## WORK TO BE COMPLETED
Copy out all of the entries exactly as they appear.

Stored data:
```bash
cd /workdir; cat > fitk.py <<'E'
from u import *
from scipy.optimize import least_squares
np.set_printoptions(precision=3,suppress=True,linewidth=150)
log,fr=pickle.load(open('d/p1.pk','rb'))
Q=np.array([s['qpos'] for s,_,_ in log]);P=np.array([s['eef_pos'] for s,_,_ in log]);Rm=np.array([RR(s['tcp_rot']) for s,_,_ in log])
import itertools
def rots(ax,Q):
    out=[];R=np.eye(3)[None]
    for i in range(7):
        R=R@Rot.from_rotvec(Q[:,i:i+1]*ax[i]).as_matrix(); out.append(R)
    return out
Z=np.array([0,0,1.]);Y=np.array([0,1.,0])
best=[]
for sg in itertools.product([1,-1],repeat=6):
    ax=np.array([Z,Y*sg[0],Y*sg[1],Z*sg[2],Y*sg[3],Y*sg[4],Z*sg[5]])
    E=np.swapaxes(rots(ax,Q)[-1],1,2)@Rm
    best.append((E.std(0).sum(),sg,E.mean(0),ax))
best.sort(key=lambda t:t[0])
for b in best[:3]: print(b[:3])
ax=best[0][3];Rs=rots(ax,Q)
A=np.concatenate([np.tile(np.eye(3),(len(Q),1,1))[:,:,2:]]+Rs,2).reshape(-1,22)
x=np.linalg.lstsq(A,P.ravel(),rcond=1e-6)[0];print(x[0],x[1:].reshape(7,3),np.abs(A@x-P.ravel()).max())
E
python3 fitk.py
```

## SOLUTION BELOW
```bash
cd /workdir; cat > fitk.py <<'E'
from u import *
from scipy.optimize import least_squares
np.set_printoptions(precision=3,suppress=True,linewidth=150)
log,fr=pickle.load(open('d/p1.pk','rb'))
Q=np.array([s['qpos'] for s,_,_ in log]);P=np.array([s['eef_pos'] for s,_,_ in log]);Rm=np.array([RR(s['tcp_rot']) for s,_,_ in log])
import itertools
def rots(ax,Q):
    out=[];R=np.eye(3)[None]
    for i in range(7):
        R=R@Rot.from_rotvec(Q[:,i:i+1]*ax[i]).as_matrix(); out.append(R)
    return out
Z=np.array([0,0,1.]);Y=np.array([0,1.,0])
best=[]
for sg in itertools.product([1,-1],repeat=6):
    ax=np.array([Z,Y*sg[0],Y*sg[1],Z*sg[2],Y*sg[3],Y*sg[4],Z*sg[5]])
    E=np.swapaxes(rots(ax,Q)[-1],1,2)@Rm
    best.append((E.std(0).sum(),sg,E.mean(0),ax))
best.sort(key=lambda t:t[0])
for b in best[:3]: print(b[:3])
ax=best[0][3];Rs=rots(ax,Q)
A=np.concatenate([np.tile(np.eye(3),(len(Q),1,1))[:,:,2:]]+Rs,2).reshape(-1,22)
x=np.linalg.lstsq(A,P.ravel(),rcond=1e-6)[0];print(x[0],x[1:].reshape(7,3),np.abs(A@x-P.ravel()).max())
E
python3 fitk.py
```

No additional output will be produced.